The Power of Shoes Posted on May 1st, 2012 by

Leaning towards the window to look out at the French countryside, I watched trees flash by from the comfort of my seat on a train.  This was a TGV train, which is France’s high speed rail network, and one of the fastest (if not the fastest) in the world.  The plum colored seat in which I sat was a triumph of comfort, enhanced all the more by the smoothness of the ride.  I had a hard time believing that mere feet below me, the metal of train wheels rolled over the metal of train tracks to send me whizzing to Paris.  So smoothly did the train glide along its metal highway that I would easily have believed we were suspended in the air if someone had told me.

Here was my fancy TGV seat, complete with back-lit numbers.

Here is the train station in Nantes, getting ready to leave. To the right is a TGV train.

In Europe, you can get basically anywhere with nothing but your shoes and a plan.  Public transportation is good enough that, combined with walking, you are completely mobile.  As much as I love my car (Fantine) back home, and the freedom that comes with driving, there is also so much freedom in not having to deal with a car.  The train on which I flew across France was bringing me to Paris, for our first vacation.  During that week, I went from Nantes to Paris by train, after which I flew to Barcelona and then back to Nantes.

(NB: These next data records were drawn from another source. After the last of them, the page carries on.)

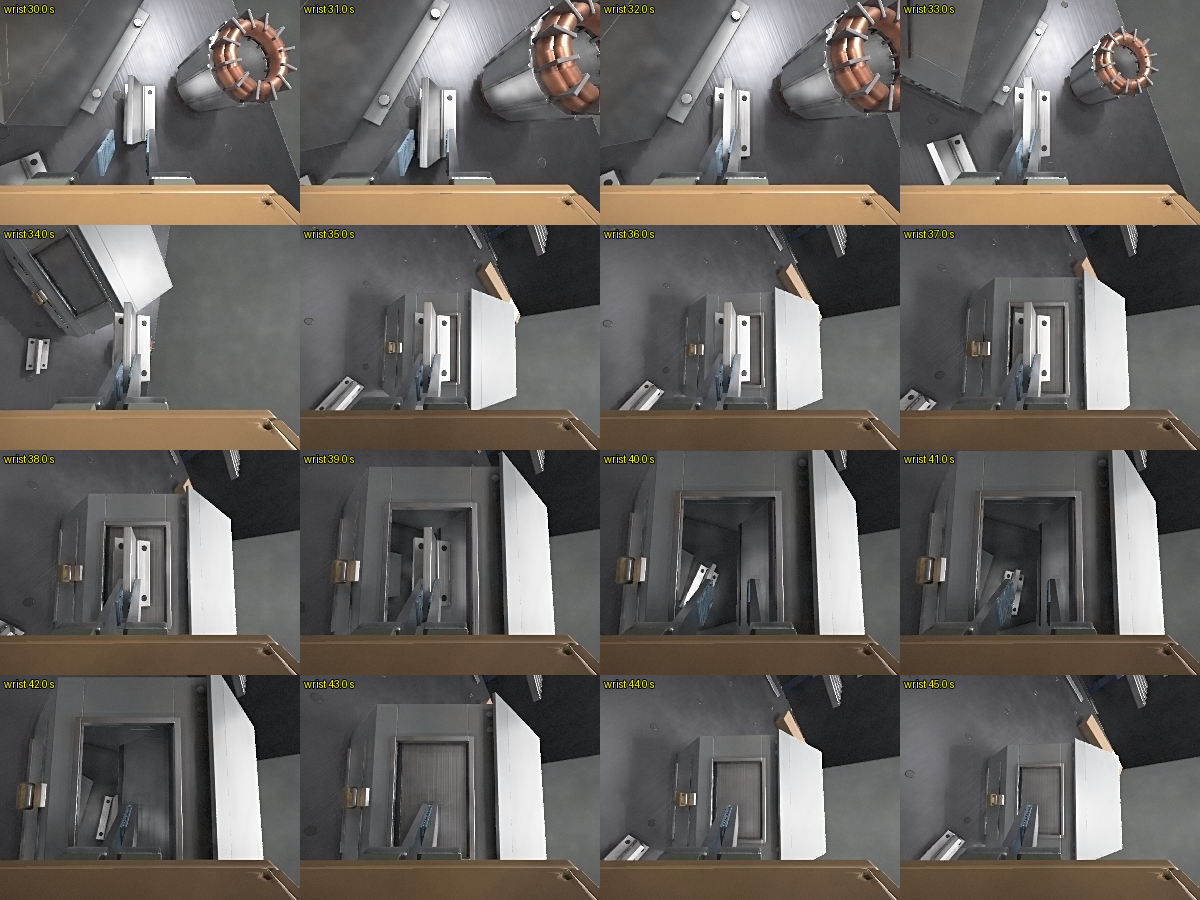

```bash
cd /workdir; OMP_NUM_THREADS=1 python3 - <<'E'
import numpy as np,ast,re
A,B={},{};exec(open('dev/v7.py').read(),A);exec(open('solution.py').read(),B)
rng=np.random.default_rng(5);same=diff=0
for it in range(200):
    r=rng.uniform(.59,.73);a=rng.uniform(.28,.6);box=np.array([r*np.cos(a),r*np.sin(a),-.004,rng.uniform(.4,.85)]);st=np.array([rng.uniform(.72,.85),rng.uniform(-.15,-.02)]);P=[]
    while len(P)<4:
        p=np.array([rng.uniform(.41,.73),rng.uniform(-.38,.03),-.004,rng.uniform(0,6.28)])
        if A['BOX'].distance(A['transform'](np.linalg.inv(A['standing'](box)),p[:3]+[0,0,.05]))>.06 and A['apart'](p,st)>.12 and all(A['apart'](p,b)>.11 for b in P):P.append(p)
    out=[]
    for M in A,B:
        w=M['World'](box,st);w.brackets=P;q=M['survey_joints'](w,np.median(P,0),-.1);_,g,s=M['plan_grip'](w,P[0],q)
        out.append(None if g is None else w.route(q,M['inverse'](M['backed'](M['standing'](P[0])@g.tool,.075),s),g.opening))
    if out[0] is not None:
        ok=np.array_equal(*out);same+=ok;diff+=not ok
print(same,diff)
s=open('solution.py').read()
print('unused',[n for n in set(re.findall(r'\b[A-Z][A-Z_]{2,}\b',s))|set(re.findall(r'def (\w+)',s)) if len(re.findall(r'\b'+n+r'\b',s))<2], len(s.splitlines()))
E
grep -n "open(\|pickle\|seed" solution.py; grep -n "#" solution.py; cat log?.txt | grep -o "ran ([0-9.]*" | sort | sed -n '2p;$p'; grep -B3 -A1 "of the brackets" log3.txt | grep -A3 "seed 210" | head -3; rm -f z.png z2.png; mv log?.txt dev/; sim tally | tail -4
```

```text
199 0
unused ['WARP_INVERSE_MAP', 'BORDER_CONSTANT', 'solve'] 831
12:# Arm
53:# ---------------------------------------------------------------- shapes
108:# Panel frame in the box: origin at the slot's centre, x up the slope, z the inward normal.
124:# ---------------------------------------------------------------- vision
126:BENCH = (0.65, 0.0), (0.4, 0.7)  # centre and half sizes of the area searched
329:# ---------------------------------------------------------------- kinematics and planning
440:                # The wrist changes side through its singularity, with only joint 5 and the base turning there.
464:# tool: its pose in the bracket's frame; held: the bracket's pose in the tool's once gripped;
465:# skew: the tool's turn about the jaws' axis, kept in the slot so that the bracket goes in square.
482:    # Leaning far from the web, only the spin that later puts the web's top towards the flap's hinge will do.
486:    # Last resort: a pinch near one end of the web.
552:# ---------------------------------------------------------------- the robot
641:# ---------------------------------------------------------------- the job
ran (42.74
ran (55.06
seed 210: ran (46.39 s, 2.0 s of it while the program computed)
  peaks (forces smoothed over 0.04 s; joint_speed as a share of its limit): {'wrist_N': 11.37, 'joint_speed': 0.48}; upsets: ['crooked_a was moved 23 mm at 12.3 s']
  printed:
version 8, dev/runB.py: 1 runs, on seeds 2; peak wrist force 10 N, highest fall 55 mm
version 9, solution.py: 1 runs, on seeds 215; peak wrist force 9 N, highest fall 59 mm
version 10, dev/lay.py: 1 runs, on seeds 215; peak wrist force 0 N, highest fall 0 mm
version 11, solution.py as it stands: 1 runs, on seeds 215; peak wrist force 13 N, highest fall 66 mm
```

Of course, we’ve invented planes over in the United States too, so flying isn’t what’s amazing about their public transportation.  What’s wonderful is that wherever I have gone, I have been able to count on either public transportation, or walking to get everywhere I need.  For the long voyages, I love trains.  Perhaps I am overly romantic, but I just find them to be magical.

Traveling is about the land and the people, and connecting them in different ways.  A plane sterilizes that experience, disconnecting you from the land and sticking you with the disconnected stumps of two airports in two different places.  You’re left with the sensation that the two locations don’t connect in any way.  But a train links your start and your destination in a way a plane miles in the air cannot.  I don’t mean planes aren’t convenient, or that I’m going to renounce them for trains, boats, and unicycles.  However, I appreciate that in a train, I can watch the trees flash by and see that they’re all growing in the same dirt.

For traveling in cities, their metros, trams, and buses are great.  In Paris, the metro system is a bit complicated just because of the size of the city.  However, once you’ve been down there a few times, it really starts to make sense.  Of course you do have to put up with the fowl reek in the tunnels.  The Barcelona metro system is also under-ground, but theirs feels nothing like being in underground, smelly tunnels.  Instead, it feels like you’re just in a building, and it so happens that you can’t see any windows at the moment.  Having gone directly from Paris to Barcelona, the difference was even more exaggerated.

Paris Metro. Unfortunately, I can't communicate the smell with this picture. Or... fortunately.

Barcelona Metro. Much better smell than Paris.

To a North Dakotan, public transportation is like the ocean:  an oddity seen in movies, or talked about by people who have gone on vacation to exotic places like the east coast.  There was a time when it scared me.  On my way to the airport in Minneapolis, I was a little overwhelmed.  With this in mind, I am proud to say that after Paris, Barcelona, and my time here in Nantes, I am completely used to taking buses and trams, checking schedules, and transferring at stops.

As comfortable as I am with the trams and busses in Nantes, I am actually using them less and less in favor of walking.  Part of this is to prevent all of the delicious, butter-based foods I’ve been eating from coming home with me.  Yet more importantly, Nantes is a very pedestrian friendly city.  Below is a picture of from downtown Nantes.  The stout metal pole in the middle of the road there is meant to ensure the rights of shoes above tires on certain streets.  Only authorized vehicles can lower the pole and drive there.

In the middle of the road is the thing that stops cars from infringing on the rights of shoe-based transportation.

If for some reason, you don’t feel like using the rights that come with shoes, many cities have bike stations as part of the public transit system.  Admittedly, these can go pretty much everywhere shoes can, and are faster; so perhaps the bike is more powerful than the shoe.  But, in any case, as Nantes becomes more and more friendly to pedestrians, cars are displaced more and more from where they could once drive.  Bad if you’re using four tires.  Great if you’re getting around on two shoes.

Available bikes in Nantes.

 

 


2 Comments

  1. Yukako says:

    I am so happy to know that you like to take trains now. I remember when I suggested you to go to Chicago by train last semester, you didn’t like my idea. (But, train here is very slow and quite expensive)
    It’s so interesting reading your points. Can’t wait to see you soon, Eric!
    Enjoy rest of your time there :)

  2. Eric Halvorson says:

    That’s so true, I forgot about that! Now we will have train stories when I get back, which is very soon! It will be very good to see you too Yukako!